I usually hope that being chronically ill has softened my edges. I hope that it has made me more observant of whether or not something is accessible, that I understand that everyone has stories I do not know, that illnesses are frequently unseen. That I am always aware of the fact that there are those who are far worse off than me. I hope it has made me more accepting of the fact that things impact different people in different ways, and a small problem to one person may be an insurmountable barrier to another.
Occasionally, though, there are moments when being hurt and sick all the time change me into something that feels like broken crystal in every way, an invisible weapon of razor sharp edges. There are times when rage and jealousy rear their dark ugly heads and I find myself wanting to scream at someone for complaining about mild allergies, a busy social calendar, or a frickin’ hangover! I want to shake them and scream about everything I can’t do!! I want to holler about how they made choices, they could make those choices!!! I want to cry and kick my heels and pound my fists on the floor like a small child, wailing about how I wish I had the chance to have that particular problem at all. It costs, in those black moments rimmed with the red of pure fury, to put a smile on my face and sympathize, as I sometimes must do.

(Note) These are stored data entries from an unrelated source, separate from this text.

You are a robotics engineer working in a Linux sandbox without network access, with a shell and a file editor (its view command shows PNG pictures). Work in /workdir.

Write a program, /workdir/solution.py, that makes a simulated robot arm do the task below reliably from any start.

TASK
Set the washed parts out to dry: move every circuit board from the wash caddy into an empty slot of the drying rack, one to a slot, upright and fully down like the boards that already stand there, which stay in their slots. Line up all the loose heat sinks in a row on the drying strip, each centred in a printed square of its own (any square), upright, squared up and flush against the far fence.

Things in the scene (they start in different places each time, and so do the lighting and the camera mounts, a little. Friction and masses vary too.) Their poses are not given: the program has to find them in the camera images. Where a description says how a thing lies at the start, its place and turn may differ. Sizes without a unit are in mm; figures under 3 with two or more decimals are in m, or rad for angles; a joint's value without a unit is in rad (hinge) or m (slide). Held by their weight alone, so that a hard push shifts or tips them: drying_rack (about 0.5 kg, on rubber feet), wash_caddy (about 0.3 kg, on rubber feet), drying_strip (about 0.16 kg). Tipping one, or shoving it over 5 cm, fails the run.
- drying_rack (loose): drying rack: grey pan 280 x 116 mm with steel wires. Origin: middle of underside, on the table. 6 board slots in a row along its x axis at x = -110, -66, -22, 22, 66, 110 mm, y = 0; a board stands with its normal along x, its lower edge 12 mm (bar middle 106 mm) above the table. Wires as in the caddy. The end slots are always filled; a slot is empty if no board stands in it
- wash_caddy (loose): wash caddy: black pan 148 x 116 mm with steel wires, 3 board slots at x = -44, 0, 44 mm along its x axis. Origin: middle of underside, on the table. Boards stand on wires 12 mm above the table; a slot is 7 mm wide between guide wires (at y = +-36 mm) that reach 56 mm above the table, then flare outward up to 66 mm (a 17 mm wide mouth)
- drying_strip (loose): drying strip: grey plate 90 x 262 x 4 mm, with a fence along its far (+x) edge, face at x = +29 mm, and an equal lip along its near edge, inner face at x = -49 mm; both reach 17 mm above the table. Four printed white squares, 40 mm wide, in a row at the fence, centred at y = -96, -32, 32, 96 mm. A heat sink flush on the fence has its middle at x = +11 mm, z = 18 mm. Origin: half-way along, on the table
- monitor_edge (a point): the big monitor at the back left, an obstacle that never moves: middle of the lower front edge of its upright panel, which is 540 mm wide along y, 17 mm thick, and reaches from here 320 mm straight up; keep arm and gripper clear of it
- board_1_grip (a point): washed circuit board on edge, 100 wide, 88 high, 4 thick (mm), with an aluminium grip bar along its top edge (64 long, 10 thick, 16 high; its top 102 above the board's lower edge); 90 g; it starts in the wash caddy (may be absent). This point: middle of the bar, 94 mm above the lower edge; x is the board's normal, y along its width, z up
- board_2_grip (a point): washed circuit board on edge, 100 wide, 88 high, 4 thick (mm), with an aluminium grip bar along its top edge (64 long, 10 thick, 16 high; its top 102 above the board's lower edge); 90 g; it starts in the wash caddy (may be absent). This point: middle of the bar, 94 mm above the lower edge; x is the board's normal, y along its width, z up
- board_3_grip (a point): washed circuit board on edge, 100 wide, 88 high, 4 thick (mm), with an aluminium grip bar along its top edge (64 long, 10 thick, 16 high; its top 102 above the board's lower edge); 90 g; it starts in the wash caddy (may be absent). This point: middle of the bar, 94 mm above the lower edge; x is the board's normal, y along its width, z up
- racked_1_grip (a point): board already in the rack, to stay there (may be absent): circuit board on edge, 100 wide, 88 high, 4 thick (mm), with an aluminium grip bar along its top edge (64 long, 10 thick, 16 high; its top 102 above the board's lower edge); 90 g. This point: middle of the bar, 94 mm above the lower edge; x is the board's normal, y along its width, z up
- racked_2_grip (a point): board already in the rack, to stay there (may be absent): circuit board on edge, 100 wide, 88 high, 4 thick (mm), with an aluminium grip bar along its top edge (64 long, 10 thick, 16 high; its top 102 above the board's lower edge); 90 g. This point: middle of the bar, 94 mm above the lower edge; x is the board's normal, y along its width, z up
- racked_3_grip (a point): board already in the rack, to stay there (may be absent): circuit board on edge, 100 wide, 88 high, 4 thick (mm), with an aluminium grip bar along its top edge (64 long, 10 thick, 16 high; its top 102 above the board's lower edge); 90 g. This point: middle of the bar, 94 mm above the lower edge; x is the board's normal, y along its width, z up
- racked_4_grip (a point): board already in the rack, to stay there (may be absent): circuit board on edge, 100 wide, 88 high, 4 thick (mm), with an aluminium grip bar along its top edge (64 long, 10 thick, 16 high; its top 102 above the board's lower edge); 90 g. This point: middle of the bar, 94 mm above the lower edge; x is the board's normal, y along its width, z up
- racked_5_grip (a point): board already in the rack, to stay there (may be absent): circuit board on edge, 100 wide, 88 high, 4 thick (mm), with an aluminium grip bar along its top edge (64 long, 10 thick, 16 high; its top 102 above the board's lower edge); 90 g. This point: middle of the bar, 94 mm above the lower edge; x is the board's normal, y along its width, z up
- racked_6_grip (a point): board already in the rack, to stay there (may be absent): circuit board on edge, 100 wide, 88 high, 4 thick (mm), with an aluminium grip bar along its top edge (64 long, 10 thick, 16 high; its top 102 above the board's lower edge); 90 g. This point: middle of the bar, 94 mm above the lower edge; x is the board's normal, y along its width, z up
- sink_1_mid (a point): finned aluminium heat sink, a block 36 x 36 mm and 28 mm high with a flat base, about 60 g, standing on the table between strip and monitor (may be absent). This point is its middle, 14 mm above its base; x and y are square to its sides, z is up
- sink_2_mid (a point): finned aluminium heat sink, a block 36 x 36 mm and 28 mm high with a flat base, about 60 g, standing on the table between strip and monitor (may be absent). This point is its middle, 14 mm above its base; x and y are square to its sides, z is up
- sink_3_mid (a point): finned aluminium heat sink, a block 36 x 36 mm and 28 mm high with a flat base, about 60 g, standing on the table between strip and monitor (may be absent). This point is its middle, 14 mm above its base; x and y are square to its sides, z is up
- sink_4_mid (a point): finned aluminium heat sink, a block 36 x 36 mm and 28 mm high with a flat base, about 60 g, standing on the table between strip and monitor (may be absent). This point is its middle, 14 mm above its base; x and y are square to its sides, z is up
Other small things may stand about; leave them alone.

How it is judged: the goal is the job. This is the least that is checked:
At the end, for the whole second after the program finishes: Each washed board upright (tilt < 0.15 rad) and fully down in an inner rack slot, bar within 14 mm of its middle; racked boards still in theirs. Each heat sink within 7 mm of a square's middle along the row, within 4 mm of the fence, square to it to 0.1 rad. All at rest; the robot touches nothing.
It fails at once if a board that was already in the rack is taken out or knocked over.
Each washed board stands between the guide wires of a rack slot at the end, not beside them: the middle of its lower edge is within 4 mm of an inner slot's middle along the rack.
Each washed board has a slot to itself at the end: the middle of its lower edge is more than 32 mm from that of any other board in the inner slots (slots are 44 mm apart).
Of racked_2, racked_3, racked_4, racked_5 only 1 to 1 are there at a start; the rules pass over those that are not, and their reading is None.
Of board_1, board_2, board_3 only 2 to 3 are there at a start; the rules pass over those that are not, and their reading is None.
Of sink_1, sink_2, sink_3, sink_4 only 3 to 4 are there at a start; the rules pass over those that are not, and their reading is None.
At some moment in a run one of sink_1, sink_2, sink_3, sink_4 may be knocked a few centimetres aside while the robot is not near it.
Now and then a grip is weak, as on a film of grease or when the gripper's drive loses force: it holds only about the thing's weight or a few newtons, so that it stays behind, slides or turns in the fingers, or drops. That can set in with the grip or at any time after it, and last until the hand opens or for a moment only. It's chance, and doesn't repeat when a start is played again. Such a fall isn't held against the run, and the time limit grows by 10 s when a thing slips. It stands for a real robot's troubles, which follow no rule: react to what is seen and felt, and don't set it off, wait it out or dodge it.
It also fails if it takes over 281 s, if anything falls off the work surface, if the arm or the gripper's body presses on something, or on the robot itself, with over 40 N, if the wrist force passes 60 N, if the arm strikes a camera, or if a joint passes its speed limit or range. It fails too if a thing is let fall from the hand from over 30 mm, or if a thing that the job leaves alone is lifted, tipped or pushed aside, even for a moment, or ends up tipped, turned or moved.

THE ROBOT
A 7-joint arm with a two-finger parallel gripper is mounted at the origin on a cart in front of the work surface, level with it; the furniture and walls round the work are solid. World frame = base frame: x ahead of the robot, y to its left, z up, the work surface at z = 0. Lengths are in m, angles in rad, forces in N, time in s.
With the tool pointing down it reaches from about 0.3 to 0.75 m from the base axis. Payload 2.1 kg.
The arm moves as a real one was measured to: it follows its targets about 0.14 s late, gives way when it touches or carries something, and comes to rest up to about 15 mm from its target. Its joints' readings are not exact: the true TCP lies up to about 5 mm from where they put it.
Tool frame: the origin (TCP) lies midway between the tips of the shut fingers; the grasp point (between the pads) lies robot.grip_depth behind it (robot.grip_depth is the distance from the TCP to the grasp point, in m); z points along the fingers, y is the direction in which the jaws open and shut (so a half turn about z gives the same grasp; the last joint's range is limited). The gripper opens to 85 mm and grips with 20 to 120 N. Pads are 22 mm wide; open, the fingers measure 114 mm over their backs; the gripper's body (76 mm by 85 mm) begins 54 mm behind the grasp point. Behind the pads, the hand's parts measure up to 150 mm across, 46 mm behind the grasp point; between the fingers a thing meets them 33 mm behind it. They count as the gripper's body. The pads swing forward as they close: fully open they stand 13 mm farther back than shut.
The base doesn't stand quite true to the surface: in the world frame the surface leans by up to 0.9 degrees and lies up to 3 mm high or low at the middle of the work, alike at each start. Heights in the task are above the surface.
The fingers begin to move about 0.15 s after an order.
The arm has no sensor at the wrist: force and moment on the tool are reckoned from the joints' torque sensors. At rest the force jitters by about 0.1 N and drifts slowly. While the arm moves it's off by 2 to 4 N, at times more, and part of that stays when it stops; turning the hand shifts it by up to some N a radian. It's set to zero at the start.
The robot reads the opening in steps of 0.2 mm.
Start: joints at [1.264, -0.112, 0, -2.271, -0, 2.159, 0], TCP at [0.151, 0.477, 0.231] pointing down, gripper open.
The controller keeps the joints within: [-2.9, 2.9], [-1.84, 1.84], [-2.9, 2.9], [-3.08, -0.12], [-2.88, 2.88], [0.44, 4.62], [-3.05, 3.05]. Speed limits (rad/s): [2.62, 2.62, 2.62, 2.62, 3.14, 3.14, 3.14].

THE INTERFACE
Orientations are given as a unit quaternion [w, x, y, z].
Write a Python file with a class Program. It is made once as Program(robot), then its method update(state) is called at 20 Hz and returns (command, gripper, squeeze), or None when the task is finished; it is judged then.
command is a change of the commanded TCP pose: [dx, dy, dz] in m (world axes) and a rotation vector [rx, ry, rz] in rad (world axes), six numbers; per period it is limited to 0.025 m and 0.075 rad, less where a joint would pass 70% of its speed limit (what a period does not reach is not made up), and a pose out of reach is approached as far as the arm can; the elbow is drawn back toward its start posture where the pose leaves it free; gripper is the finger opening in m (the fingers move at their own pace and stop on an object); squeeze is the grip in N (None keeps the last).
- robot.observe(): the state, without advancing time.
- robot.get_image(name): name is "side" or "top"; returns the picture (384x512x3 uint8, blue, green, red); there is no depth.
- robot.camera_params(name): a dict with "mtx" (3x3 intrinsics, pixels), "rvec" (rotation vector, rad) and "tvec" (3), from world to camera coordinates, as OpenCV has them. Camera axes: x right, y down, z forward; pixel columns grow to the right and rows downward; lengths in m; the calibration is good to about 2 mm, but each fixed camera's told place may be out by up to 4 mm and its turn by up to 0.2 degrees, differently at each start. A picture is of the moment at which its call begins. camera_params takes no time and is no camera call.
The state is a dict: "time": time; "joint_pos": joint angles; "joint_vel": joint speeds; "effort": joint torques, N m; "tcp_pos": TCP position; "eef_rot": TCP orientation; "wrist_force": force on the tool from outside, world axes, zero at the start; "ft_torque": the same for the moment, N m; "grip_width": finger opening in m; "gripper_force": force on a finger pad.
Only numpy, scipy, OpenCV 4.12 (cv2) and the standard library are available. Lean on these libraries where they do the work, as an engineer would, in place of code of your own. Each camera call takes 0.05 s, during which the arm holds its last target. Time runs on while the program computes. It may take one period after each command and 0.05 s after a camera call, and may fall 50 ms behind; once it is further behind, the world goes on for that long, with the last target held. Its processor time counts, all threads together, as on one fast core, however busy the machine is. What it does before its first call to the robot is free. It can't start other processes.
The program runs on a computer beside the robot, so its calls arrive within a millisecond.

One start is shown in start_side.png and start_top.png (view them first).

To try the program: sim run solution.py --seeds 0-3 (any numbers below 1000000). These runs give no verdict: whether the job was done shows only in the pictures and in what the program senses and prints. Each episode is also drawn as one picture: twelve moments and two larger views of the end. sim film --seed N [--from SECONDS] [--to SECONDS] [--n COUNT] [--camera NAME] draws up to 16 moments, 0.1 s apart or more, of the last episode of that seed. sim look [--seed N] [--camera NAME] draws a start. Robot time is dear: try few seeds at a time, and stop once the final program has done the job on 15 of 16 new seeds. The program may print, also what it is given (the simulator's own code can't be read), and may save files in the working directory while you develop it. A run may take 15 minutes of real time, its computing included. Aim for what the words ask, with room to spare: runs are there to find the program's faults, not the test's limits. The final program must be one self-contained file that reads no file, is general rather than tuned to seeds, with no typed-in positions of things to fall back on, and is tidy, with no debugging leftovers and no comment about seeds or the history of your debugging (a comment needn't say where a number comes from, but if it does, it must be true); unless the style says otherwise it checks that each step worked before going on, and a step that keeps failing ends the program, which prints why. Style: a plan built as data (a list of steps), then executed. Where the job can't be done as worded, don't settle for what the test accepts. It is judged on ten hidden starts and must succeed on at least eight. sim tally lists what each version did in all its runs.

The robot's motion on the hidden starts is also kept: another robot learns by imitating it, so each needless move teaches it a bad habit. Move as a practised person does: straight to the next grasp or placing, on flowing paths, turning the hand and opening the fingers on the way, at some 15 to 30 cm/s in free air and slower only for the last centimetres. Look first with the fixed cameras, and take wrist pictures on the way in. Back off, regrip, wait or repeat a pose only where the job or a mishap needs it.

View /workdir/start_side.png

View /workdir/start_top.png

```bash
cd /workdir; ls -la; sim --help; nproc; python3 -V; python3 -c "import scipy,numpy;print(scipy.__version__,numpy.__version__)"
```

But it costs far more to lose it. It can cost me a friendship. It can cost me a connection to another person, one who may legitimately just need the space to process a decision or an emotion. It can belittle another human being whose fault is not being me. It will cost me a part of myself, as well, in the end, to give in to my own enraged impulse. Yes, occasionally there may come a time to gently point out that, compared to others, things may not be so bad, and perhaps a little perspective is in order. But that shouldn’t be a gut-reaction from my own pain and frustration… and so I will continue to struggle. And when I lose that struggle, as occasionally I do, to apologize humbly and with whatever grace is lent to me at the moment.